Daymond compares the two to when he was starting out his company FuBu; when he sold 800 shirts, he wasn’t worth any dollar amount – he was worth 800 shirts. They are valuing the company at 1.1 million dollars, which is a little too unrealistic; he is out.

Kevin says that he is stuck on the capital part, and he believes that the girls will need between 3 and 5 million dollars to scale to the point where the business is sustainable. Kevin says that he is tempted to invest, but thinks they are simply a proof of concept; he passes for now.

Robert speaks next, saying that that the idea is great, but there is a lot of executional risk.
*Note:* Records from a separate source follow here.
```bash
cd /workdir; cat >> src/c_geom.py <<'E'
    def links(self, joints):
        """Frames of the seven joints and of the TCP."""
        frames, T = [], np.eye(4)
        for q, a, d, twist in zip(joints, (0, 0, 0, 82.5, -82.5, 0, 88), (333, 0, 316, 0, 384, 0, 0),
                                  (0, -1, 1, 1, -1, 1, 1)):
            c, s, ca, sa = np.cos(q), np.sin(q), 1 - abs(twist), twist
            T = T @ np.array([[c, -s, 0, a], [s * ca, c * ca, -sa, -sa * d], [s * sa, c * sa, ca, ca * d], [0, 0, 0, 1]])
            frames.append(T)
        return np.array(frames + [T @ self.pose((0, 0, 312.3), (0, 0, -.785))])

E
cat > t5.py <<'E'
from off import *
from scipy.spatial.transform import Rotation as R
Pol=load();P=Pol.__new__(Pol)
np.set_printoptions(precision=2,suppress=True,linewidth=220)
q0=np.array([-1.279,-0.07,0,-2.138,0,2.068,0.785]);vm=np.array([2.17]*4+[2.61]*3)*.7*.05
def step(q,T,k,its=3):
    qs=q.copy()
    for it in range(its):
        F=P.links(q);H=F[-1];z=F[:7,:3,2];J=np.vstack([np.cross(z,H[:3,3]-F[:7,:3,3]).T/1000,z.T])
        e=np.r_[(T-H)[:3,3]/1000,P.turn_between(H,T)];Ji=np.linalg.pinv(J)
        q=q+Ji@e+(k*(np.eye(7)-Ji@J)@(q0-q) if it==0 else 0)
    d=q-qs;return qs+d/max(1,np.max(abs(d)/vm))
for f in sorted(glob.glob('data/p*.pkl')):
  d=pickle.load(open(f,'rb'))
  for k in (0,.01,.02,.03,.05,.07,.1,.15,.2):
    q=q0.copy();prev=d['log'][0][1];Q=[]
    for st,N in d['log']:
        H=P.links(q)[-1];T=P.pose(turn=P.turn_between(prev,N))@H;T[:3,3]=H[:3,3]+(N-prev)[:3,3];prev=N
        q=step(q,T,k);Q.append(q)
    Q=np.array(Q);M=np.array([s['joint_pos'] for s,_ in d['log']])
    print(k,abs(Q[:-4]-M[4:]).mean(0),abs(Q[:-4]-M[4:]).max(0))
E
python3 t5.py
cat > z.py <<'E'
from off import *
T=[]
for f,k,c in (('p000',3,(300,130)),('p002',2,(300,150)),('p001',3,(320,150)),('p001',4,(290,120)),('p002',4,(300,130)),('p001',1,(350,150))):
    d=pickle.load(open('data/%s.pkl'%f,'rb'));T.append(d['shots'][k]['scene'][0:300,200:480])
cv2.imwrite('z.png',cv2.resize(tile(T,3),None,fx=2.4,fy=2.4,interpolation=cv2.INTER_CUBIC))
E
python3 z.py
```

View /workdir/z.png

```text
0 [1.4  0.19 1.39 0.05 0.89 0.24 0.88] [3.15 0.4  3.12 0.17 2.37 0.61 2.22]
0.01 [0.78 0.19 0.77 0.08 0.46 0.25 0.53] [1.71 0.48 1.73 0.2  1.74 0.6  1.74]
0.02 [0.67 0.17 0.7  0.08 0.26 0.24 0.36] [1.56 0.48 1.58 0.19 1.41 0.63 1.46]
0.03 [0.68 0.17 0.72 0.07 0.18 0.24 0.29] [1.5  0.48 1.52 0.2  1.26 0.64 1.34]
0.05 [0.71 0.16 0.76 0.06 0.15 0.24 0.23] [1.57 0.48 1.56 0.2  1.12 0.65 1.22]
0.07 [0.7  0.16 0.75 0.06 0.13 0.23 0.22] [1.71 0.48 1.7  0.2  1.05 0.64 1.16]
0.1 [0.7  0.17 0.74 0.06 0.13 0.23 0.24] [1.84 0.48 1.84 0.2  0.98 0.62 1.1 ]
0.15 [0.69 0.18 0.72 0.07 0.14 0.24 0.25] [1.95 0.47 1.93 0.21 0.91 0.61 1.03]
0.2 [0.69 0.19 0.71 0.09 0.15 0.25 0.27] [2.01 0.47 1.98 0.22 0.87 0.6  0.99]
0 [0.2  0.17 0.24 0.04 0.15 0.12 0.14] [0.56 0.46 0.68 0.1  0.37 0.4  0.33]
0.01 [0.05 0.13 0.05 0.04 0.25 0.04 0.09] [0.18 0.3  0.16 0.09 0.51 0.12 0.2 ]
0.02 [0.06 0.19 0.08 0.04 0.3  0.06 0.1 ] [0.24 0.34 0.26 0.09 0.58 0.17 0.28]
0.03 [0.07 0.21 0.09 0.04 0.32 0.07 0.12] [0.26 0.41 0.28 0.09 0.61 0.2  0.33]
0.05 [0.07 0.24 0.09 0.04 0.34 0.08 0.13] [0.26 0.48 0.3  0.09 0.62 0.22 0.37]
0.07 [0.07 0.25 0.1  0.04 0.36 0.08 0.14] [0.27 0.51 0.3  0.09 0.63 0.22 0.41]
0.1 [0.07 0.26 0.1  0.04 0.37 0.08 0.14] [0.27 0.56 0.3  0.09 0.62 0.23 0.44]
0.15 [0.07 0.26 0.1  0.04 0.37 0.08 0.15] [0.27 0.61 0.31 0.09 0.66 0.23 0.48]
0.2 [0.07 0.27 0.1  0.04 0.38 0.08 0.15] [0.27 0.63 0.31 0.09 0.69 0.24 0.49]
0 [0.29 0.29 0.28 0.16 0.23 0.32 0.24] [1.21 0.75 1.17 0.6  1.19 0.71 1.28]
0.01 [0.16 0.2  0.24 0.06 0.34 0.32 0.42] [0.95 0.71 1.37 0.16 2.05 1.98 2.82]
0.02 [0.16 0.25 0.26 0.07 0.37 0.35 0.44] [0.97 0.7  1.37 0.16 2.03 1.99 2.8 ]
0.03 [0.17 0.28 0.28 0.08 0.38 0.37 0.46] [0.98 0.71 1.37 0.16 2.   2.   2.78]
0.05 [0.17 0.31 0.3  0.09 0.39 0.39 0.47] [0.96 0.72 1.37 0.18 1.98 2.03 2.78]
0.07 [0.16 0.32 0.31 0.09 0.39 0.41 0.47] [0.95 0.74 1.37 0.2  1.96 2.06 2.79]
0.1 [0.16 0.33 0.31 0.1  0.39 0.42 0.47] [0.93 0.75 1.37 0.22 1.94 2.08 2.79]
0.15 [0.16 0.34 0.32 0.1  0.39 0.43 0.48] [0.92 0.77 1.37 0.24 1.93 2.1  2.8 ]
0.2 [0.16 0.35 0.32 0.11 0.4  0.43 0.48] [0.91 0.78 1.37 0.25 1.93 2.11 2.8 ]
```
Spending $40,000 to get all that traffic is a big risk, and he thinks they are underestimating the hustle that Surprise Ride is going to take to get off the ground. Yet, he is confident they will figure it out; Robert makes an offer of $110,000 for a 25% equity stake in the business.

Lori brings up the $40,000 that the girls wanted to invest in expanding their traffic, and what would the 1 other $70,000 be used for. They say that the rest of the money will be used in optimizing monetizing the traffic to create more sales. Lori says that she believes this is one of the finest and best made gift boxes for kids, and that she knows what it is like to be a woman in business. Anything can be made to become a reality if they put their minds to it. When Lori looks at the two, she sees herself, but when she was starting out, she learned how to do it all herself. She is out of the deal, but says that she wishes she could invest but needs the Khalife sisters to figure out how business works for themselves, to figure things out for themselves.

The girls look to Mark as the last Shark to speak, and Mark asks about the core competency of Surprise Ride, to which the girls reply they are most competent in execution. Mark immediately says, “Wrong answer; worst possible answer.” The fact that they need to go out and get this marketing company, this optimization company, means that they do not have the road to success directly in the mind. When you are an entrepreneur, you have to be able to control your own destiny, and he does not think the two girls have the road map in their mind; Mark is out.

Robert retracts his offer, saying that the way the two girls have handled the situation has made him change his mind; the two girls are all about sales, and they missed out on a sale. The two girls beg for Robert to step back into the deal, and Robert says when an offer is refused, the two girls are biting the hand that offers to feed them.
Kevin says that the two girls are going to enter into the lore of Shark Tank; they entered into the Tank, were made an offer, but had that offer pulled away due to their negotiation tactics. Donna and Rosy Khalife of Surprise Ride leave without an investment from the Sharks.

Shark Tank 2018 Update
Shark Tank 2018 Update

Surprise Ride Now in 2018- The After Shark Tank Update

Surprise Ride is shockingly similar to Toygaroo, which is a bankrupt toy rental business that Mark Cuban and Kevin O’Leary funded in season 2. The main difference between the two is that Surprise Ride is a kids gift subscription service, not a rental service. The fact that nobody invested in Surprise Ride might show that the Sharks learned their lesson.

Surprise Ride itself is going extremely strong – of course, the website advertises “As seen on Shark Tank” to pull viewers in, but the premise of the box itself is great. No concrete sales figures can be found, but it is assumed that sales must be strong for the Khalife sisters of Surprise Ride since the website has been recently renovated.

Testimonials from two of the Sharks (Kevin and Lori) can be found on Surprise Ride’s website, as well. I bet the Sharks wish they would have invested.